La teoría de los juegos de mesa como elementos simbólicos se ensayó ya en los años ochenta, aunque sin éxito. Pesó más su concepción ancestral: su uso como juego de mesa está constatado ya en el Antiguo Egipto y, a pesar de que era conocido en el mundo romano, en Europa fue reintroducido en el siglo IX, tras la entrada de los musulmanes por el sur. De ahí que se puedan rastrear profusas representaciones en la ciudad omeya de Medina Azahara (Córdoba). En este caso, abundan los alquerques de nueve, una de las tres formas representadas, junto a los tableros de tres y de doce. “Tampoco sabemos si tenían significados diferentes en función de las fichas que se utilizaban en cada tablero, como en el caso de las estrellas de cinco, seis u ocho puntas”, reconoce el autor.
En el caso concreto de Medina Azahara, algunos estudiosos han descartado la idea de que los juegos de mesa representados en sus muros tengan un valor simbólico, al haber sido tapados por el enlucido (el recubrimiento de la pared). “Un elemento protector no pierde su eficacia por no ser visible al ojo humano”, sostiene Lorenzo Arribas, quien acude al ejemplo de los grafitos tallados en la piedra, de probado valor simbólico, que después fueron ocultados bajo el revestimiento. Y es este argumento, precisamente, el que lleva al investigador a tender puentes entre el papel de los alquerques y el de las populares reliquias: “Existen reliquias en lugares no visibles, porque no estaban pensadas para ser vistas, no tenían ninguna función estética”.
Cabe señalar que sí existe una diferencia fundamental entre los alquerques de tres y de nueve, y el de doce: su antigüedad.

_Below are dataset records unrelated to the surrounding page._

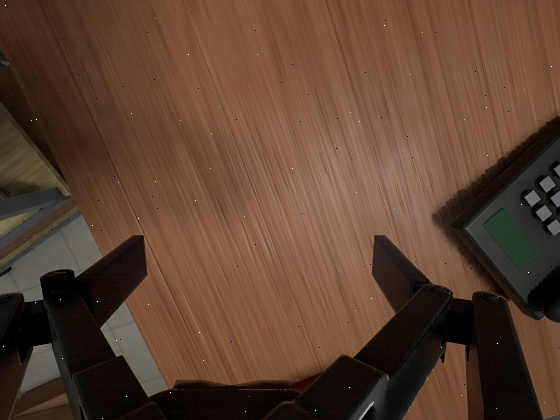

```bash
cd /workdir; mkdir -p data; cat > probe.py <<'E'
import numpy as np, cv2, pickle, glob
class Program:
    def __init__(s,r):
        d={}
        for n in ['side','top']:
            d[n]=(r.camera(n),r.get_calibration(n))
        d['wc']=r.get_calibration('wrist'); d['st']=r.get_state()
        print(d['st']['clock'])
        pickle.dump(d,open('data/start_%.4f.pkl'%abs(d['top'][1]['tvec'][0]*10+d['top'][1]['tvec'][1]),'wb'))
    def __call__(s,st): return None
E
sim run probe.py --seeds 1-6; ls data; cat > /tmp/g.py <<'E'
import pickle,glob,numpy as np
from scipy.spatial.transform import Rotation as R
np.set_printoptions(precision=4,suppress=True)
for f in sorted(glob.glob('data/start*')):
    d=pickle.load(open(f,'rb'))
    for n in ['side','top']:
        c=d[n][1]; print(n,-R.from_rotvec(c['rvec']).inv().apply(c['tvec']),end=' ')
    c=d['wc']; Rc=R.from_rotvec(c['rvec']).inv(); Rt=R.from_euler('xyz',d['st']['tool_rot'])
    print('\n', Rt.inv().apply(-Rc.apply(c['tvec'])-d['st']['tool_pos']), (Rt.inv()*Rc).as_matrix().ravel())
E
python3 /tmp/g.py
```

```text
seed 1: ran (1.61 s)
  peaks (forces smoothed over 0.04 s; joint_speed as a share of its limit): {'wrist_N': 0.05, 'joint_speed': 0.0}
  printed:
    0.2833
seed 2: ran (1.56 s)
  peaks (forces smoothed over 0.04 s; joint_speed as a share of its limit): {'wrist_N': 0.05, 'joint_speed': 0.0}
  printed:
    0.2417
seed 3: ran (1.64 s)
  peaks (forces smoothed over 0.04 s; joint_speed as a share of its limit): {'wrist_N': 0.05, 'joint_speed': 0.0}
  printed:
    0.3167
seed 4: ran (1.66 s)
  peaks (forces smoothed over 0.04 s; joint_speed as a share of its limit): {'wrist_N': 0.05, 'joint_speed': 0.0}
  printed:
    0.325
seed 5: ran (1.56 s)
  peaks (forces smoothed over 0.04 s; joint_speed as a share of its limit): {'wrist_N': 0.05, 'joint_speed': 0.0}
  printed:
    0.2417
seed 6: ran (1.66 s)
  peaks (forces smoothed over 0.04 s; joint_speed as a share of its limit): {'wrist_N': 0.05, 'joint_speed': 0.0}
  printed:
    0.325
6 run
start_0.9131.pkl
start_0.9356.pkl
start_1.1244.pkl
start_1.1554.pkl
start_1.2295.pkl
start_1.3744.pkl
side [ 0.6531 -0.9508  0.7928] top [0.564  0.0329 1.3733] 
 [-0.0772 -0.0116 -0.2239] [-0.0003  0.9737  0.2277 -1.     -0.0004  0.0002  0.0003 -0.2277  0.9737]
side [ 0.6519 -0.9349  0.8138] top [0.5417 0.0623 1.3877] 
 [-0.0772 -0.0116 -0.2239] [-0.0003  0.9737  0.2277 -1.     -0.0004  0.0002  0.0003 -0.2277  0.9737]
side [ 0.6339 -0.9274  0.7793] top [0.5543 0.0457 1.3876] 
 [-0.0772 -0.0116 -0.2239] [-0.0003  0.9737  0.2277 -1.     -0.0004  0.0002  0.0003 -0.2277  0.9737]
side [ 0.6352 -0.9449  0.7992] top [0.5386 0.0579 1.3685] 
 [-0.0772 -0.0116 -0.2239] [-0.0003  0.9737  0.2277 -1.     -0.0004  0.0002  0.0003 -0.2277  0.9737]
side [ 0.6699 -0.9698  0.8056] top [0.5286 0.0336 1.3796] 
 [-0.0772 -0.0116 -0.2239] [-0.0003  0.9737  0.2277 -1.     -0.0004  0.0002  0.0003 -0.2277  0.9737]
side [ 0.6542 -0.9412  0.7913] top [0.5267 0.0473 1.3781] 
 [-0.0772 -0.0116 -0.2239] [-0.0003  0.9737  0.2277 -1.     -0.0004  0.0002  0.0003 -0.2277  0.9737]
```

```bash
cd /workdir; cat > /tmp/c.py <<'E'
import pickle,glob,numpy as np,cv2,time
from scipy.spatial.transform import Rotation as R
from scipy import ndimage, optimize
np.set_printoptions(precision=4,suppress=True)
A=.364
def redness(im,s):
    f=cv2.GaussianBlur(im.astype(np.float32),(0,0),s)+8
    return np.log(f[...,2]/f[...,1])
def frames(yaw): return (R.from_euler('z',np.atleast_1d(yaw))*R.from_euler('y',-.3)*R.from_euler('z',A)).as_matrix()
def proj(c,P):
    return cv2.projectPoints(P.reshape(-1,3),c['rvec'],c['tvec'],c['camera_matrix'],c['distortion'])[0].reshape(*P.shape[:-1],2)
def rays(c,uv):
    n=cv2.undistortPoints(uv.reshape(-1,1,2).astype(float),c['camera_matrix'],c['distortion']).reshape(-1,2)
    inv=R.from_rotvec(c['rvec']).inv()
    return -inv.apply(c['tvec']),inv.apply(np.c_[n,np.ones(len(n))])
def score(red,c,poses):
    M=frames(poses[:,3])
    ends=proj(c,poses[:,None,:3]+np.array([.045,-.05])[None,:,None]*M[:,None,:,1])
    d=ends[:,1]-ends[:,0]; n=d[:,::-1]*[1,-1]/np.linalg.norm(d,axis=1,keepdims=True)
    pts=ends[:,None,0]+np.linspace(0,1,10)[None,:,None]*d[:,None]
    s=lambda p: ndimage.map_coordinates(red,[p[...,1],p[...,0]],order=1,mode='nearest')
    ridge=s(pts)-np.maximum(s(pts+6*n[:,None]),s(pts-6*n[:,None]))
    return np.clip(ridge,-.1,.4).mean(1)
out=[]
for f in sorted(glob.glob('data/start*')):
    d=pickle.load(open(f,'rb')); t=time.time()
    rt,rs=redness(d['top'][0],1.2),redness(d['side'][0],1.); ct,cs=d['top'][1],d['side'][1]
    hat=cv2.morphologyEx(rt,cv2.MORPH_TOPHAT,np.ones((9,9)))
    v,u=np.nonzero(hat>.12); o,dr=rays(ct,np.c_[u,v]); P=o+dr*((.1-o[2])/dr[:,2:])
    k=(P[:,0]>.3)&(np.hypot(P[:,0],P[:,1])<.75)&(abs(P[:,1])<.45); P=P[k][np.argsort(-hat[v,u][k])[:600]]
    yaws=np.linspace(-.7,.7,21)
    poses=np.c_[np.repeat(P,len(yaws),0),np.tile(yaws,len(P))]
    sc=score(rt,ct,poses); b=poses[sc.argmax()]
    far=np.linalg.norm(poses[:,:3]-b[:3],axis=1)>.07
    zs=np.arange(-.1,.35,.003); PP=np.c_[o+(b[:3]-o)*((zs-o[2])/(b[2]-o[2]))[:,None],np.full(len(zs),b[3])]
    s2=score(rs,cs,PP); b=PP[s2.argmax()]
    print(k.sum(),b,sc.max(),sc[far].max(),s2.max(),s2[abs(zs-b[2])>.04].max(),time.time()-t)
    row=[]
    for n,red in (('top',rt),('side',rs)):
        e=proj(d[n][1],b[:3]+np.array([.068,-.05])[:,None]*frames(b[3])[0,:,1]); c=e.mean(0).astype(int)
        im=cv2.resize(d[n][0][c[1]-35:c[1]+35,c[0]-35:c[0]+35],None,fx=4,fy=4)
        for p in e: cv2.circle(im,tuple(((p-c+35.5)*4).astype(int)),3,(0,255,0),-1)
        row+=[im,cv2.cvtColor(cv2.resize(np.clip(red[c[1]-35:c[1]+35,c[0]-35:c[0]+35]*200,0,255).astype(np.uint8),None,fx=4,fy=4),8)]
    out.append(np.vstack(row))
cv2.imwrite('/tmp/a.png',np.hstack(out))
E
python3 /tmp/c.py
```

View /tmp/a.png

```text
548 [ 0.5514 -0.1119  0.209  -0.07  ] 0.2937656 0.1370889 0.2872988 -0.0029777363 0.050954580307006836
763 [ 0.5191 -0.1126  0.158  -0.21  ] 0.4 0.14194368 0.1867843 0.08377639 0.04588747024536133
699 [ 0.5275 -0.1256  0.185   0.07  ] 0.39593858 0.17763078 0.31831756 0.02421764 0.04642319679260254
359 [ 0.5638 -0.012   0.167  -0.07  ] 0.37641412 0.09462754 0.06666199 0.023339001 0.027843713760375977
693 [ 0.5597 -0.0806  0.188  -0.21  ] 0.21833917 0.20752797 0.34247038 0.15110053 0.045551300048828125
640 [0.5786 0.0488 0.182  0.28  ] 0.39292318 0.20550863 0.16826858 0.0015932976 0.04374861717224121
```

Uno de los mayores expertos en juegos de mesa históricos, el hispanista Govert Westerveld, ha constatado en sus trabajos que a los alquerques de tres y de nueve (los más primitivos) se sumó el de doce en el siglo XIII. De hecho, la primera referencia documental sobre este último data de 1283, cuando el rey Alfonso X el Sabio publicó sus reglas en el Libro del ajedrez, dados y tablas. Es más, Westerveld da por probada su teoría de que el alquerque de doce inspiraría el juego de las damas a finales del siglo XV, basándose en la figura y el liderazgo de la reina Isabel la Católica. De ser así, las damas serían un invento puramente español.

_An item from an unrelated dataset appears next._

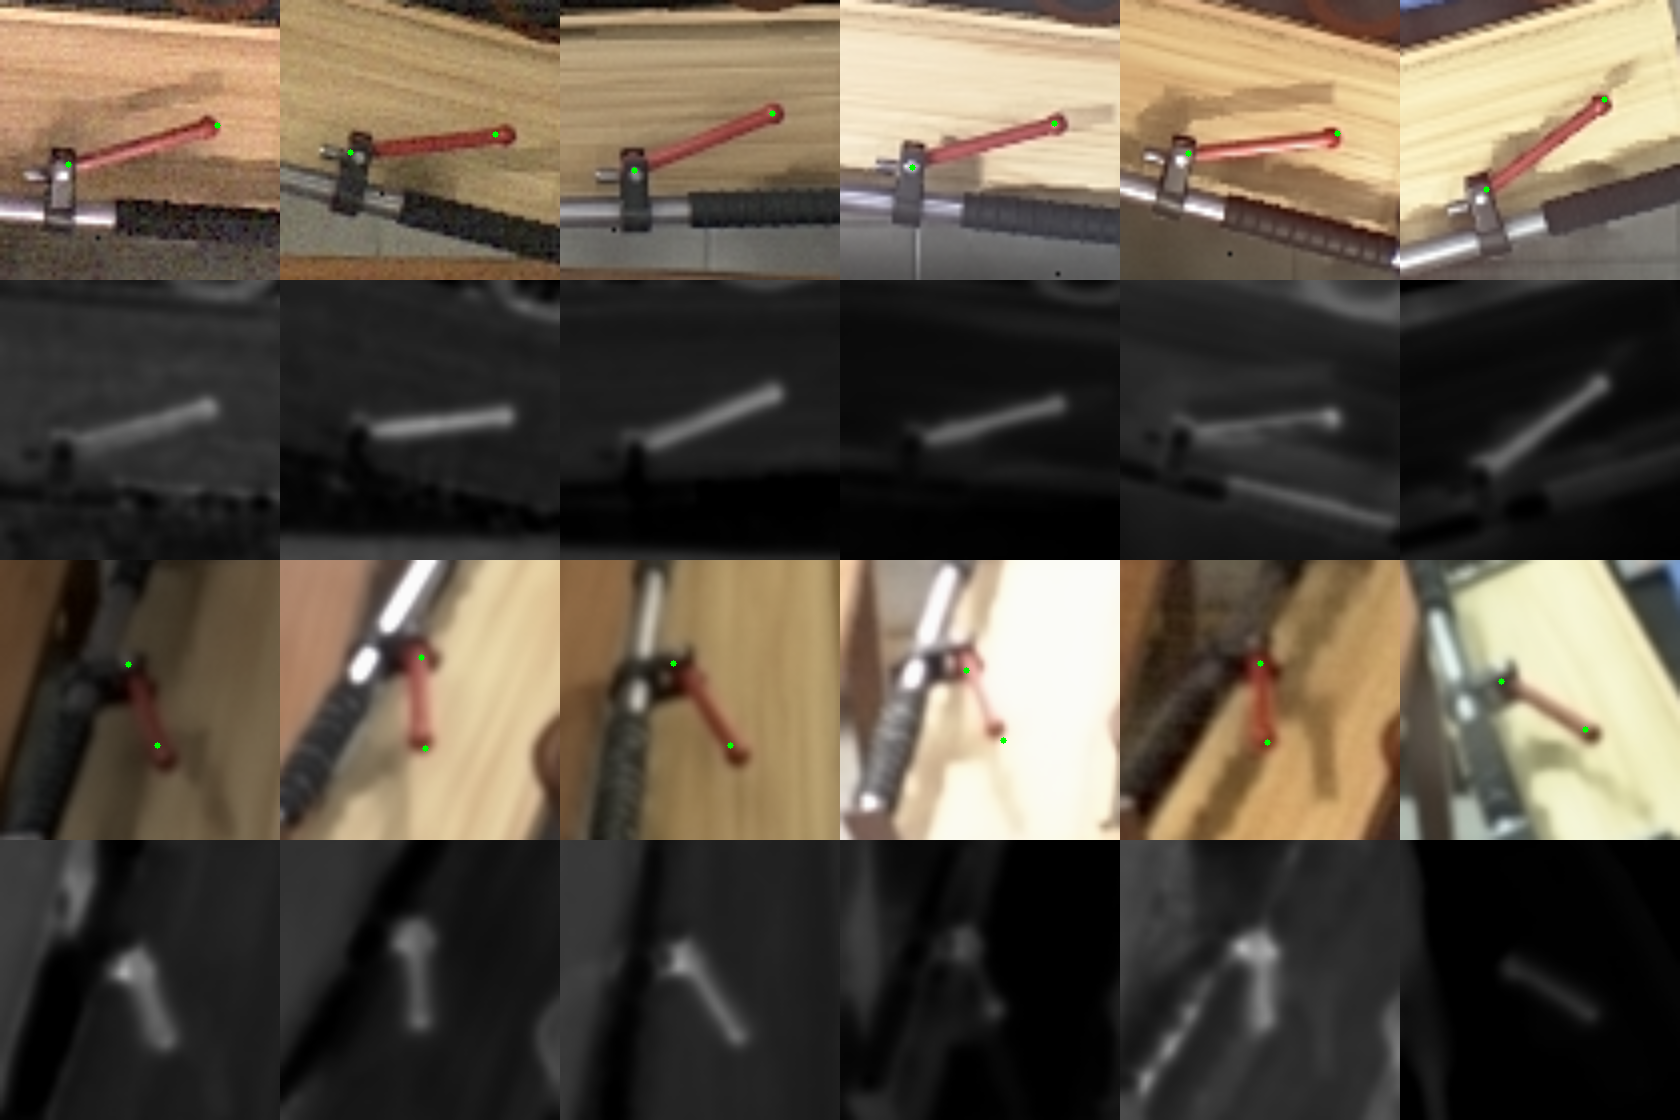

De cualquier modo, los estudios de Westerveld recogen los alquerques de doce más antiguos hallados en la península, identificados en los años ochenta por Joaquín Salmerón, director del entonces Museo Municipal de Arqueología de Cieza (Murcia). El arqueólogo expuso los fragmentos de varios arcos donde se habían inscrito estos juegos de mesa, que habrían sido practicados por los primeros cristianos que llegaron a las ruinas de la antigua ciudad andalusí de Siyâsa (muy próxima a Cieza), a partir de 1243, en el contexto de la reconquista. “Es muy posible que los alquerques de doce sean de época románica, pero como no tenemos la constancia de que fueran realizados al mismo tiempo que las iglesias, la conclusión es que los únicos del siglo XIII que tenemos en la península son los dibujados en el libro de Alfonso X y los que hemos hallado en Siyâsa”, argumenta Salmerón. El debate sobre su función sigue abierto.